To keep the discussion simple, I will only discuss unary functions, though conceivably one could make some clever use of std::forward_as_tuple and make a very complete and complex implementation.
Let’s start with the basics:
#include <functional>
#include "eval.h"
#include "function_traits.h"
template<class F, class G>
auto compose(F&& f, G&& g)
-> std::function<typename function_traits<F>::return_type(
typename function_traits<G>::template argument<0>::type)>
{
using F_traits = typename function_traits<F>;
using G_traits = typename function_traits<G>;
static_assert(F_traits::arity == 1, "error: only unary functions can be composed.");
static_assert(G_traits::arity == 1, "error: only unary functions can be composed.");
using Arg = typename G_traits::template argument<0>::type;
return [=](Arg arg){return eval(f,eval(g,arg));};
}
Given two functions, f(x) and g(y), compose will give us h(y) = compose(f,g) = f(g(y)). Note the use of static asserts to enforce the use of unary functions as well as to determine the argument type for the returned function.

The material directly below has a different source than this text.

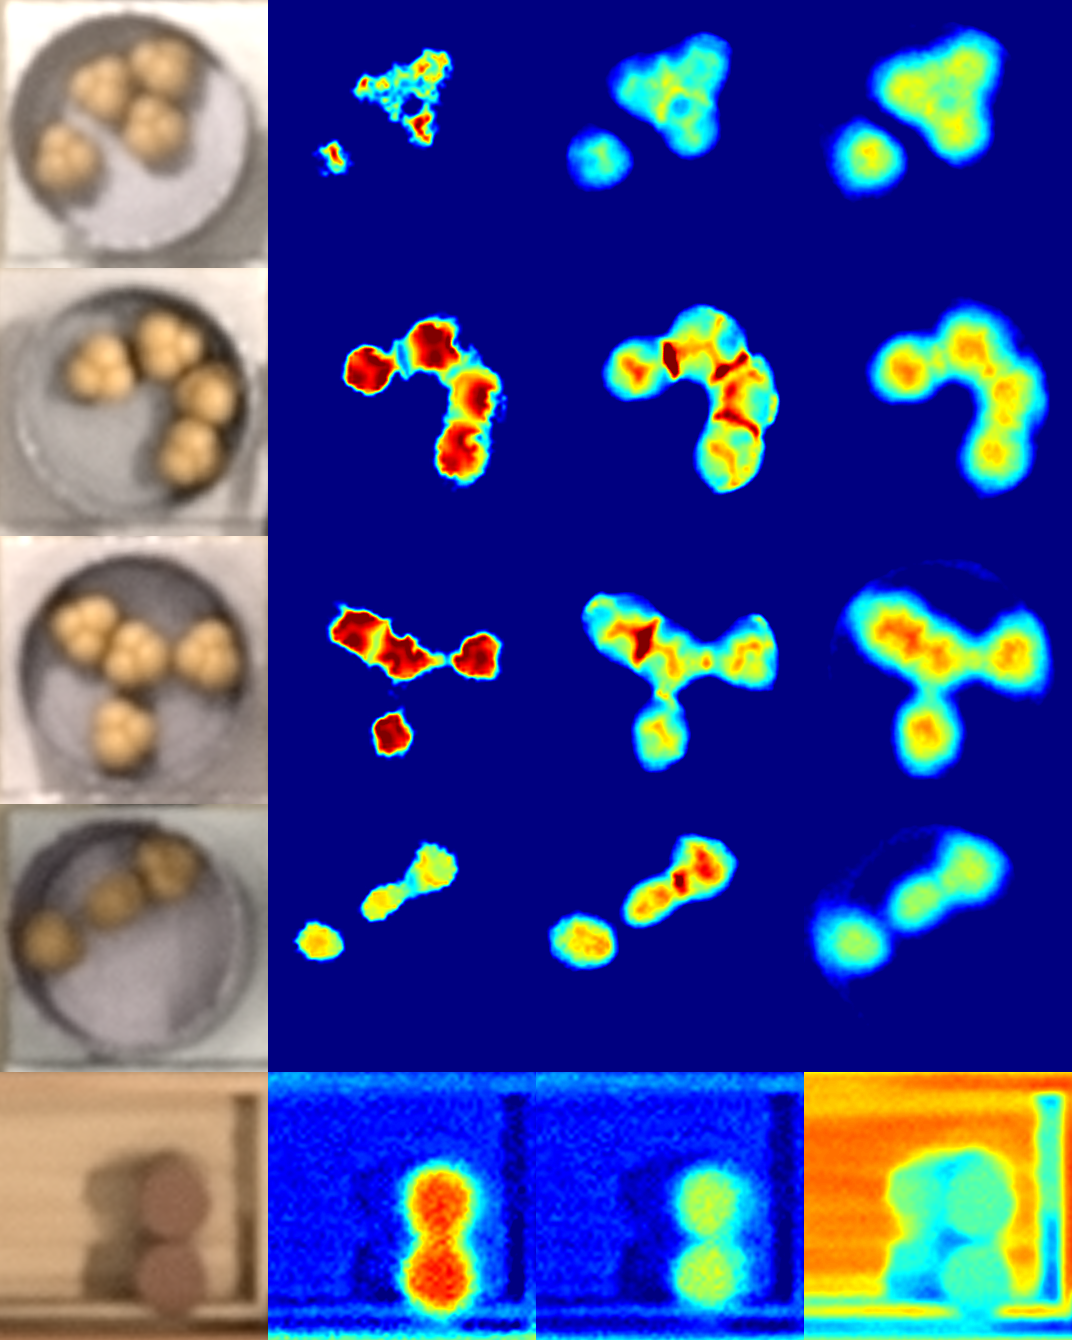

The trailing return type uses the function_traits to cast the lambda to a valid function object. In c++14, the return type can be omitted entirely, and frankly it’s a huge improvement. Just look at that thing.
An example of this in action:
#include <iostream>
int main()
{
auto double_then_add_three = compose(
[](int n){return n+3;},
[](int n){return n*2;}
);
for (unsigned i = 0; i < 10; ++i)
std::cout << double_then_add_three(i) << " ";
return 0;
}
Which outputs as expected:
3 5 7 9 11 13 15 17 19 21
Let’s try making an operator version of this. I will be choosing operator* as my composition operator.
template<class F, class G>
auto operator*(F&& f, G&& g)
{
return compose(std::forward<F>(f),std::forward<G>(g));
}
This works quite well, until we try and combine function pointers.
#include <iostream>
int add_one(int n){return n+1;}
int times_two(int n){return n*2;}
int main()
{
// fine
auto double_then_add_three = [](int n){return n+3;} * [](int n){return n*2;};
// error!
auto double_then_add_one = &add_one * ×_two;
return 0;
}
This is because the compiler is trying to multiply the two pointers and that makes absolutely no sense. How can we get around this? We can write our own custom operators. (I feel really bad about this! Don’t hate me!)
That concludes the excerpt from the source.